Outro passo importante foi o anúncio de que a Bolívia receberá 9 milhões de euros, o equivalente a 10,6 milhões de dólares, em fundos não reembolsáveis de cooperação da União Europeia e da Alemanha. Essa verba será destinada a apoiar a transição elétrica do país, visando a redução da dependência do gás natural. O embaixador da República Federal da Alemanha em Bolívia, José Schulz, comentou que o apoio “reflete o compromisso de Alemanha e a União Europeia de acompanhar a Bolívia em seu caminho para uma diversificação energética sustentável orientada ao desenvolvimento”. A iniciativa, que integra o programa EU4ProTransición, também prevê ações para a integração elétrica regional e o desenvolvimento do hidrogênio verde, buscando atrair investimento privado e tornar o sistema elétrico boliviano mais diversificado e sustentável em médio prazo.
Em complemento aos anúncios governamentais, foi assinado um empréstimo soberano com a CAF (Banco de Desenvolvimento da América Latina e Caribe) de até 110 milhões de dólares para a construção da usina solar de Sud Chichas, localizada em Tupiza, Potosí.
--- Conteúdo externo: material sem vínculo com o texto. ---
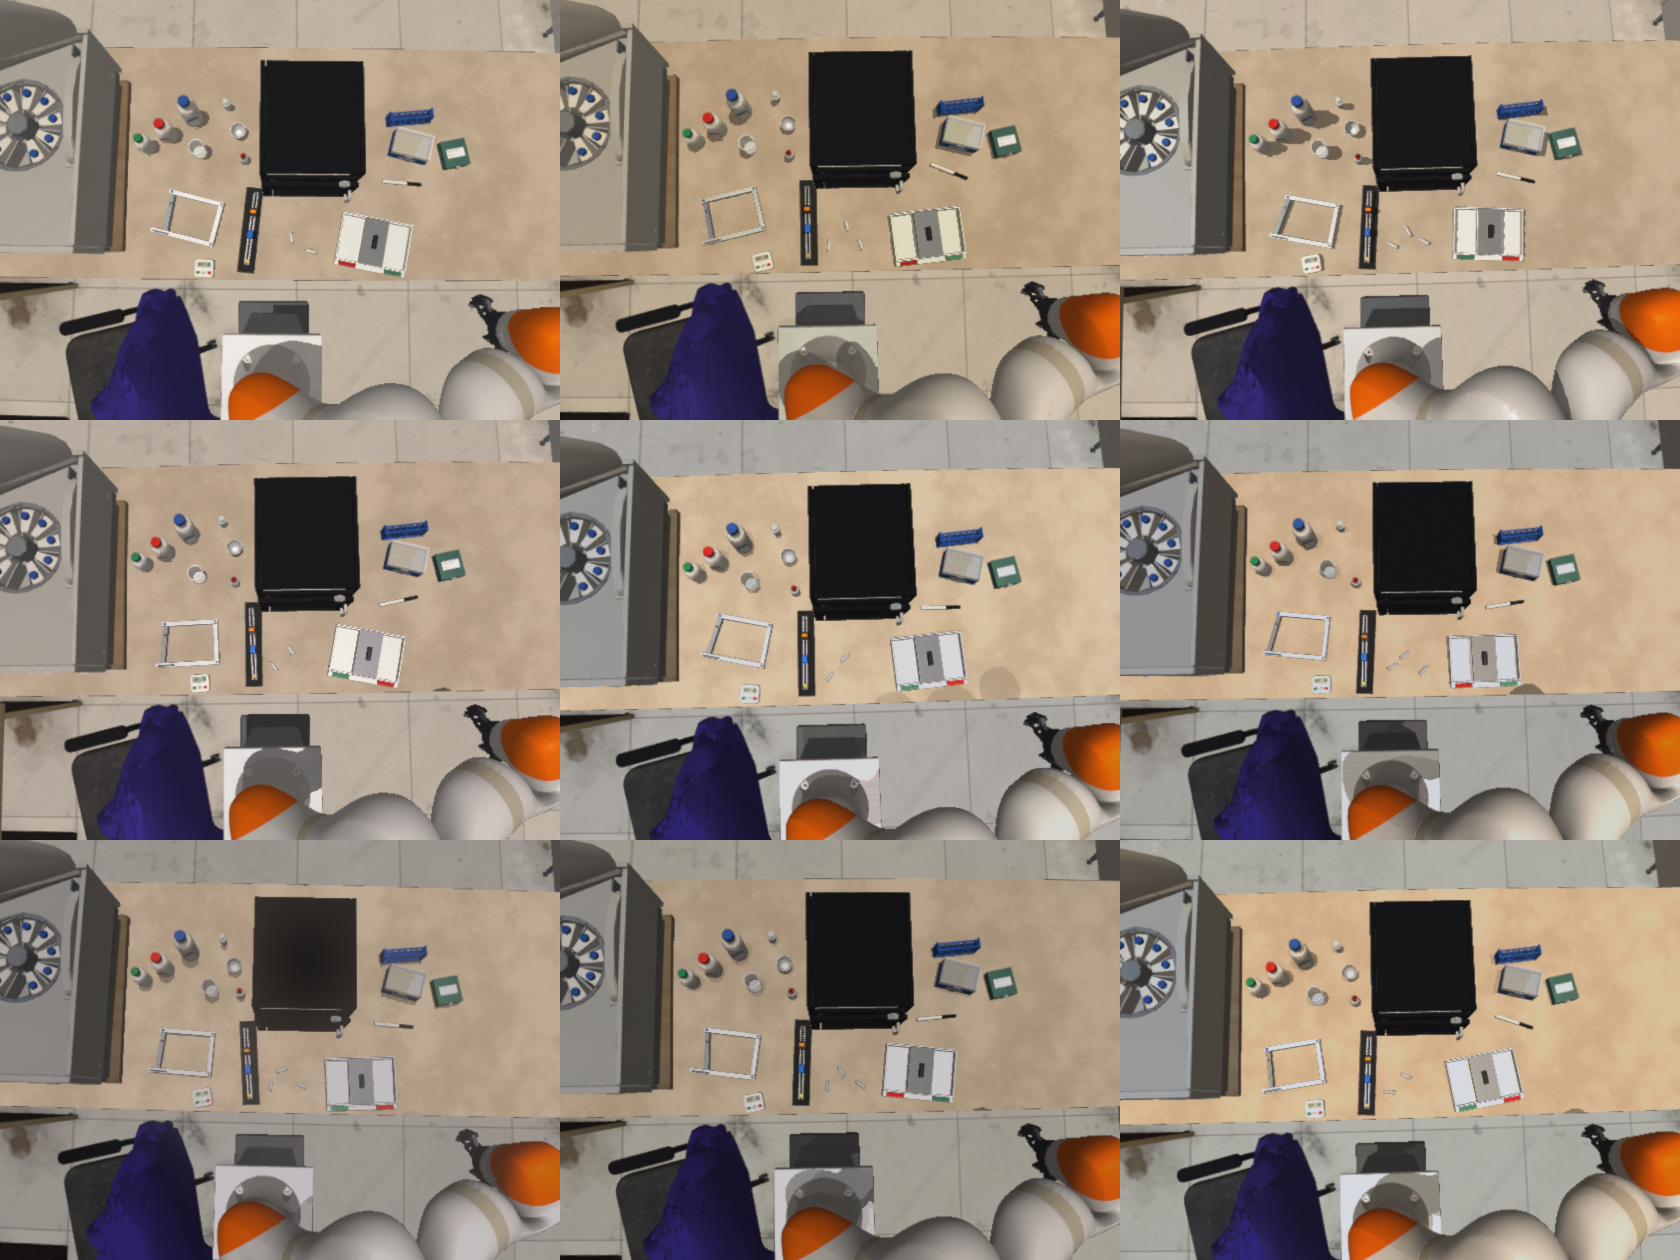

Com uma capacidade instalada de 120 megavatios, a planta busca “contribuir à descarbonização da matriz de geração elétrica de Bolívia através da redução do consumo de gás natural”, segundo a versão oficial. O presidente da CAF, Sergio Díaz-Granados, enfatizou: “Esta vai ser a planta solar mais grande de Bolívia até o momento, oxalá seja o início de mais construções. É um hito na descarbonização de Bolívia. Quem crê em Bolívia está chamado a ser ator fundamental da transição energética”. A Empresa Nacional de Eletricidade (ENDE) executará a obra em uma área de 110 hectares na comunidade de Hornillos.
Revilla defende que o potencial energético do país varia de uma região para outra, e a transição deve considerar essa realidade. No ocidente, o clima e as características do terreno são propícias para a energia solar e geotérmica, especialmente em áreas com atividade vulcânica e águas termais. Já no oriente, particularmente em Santa Cruz, o vento e os rios oferecem condições ideais para projetos eólicos e hidrelétricos.
O especialista concluiu que um planejamento estratégico permitiria à Bolívia produzir eletricidade a um custo menor e, em um horizonte de médio prazo, gerar excedentes que poderiam ser exportados.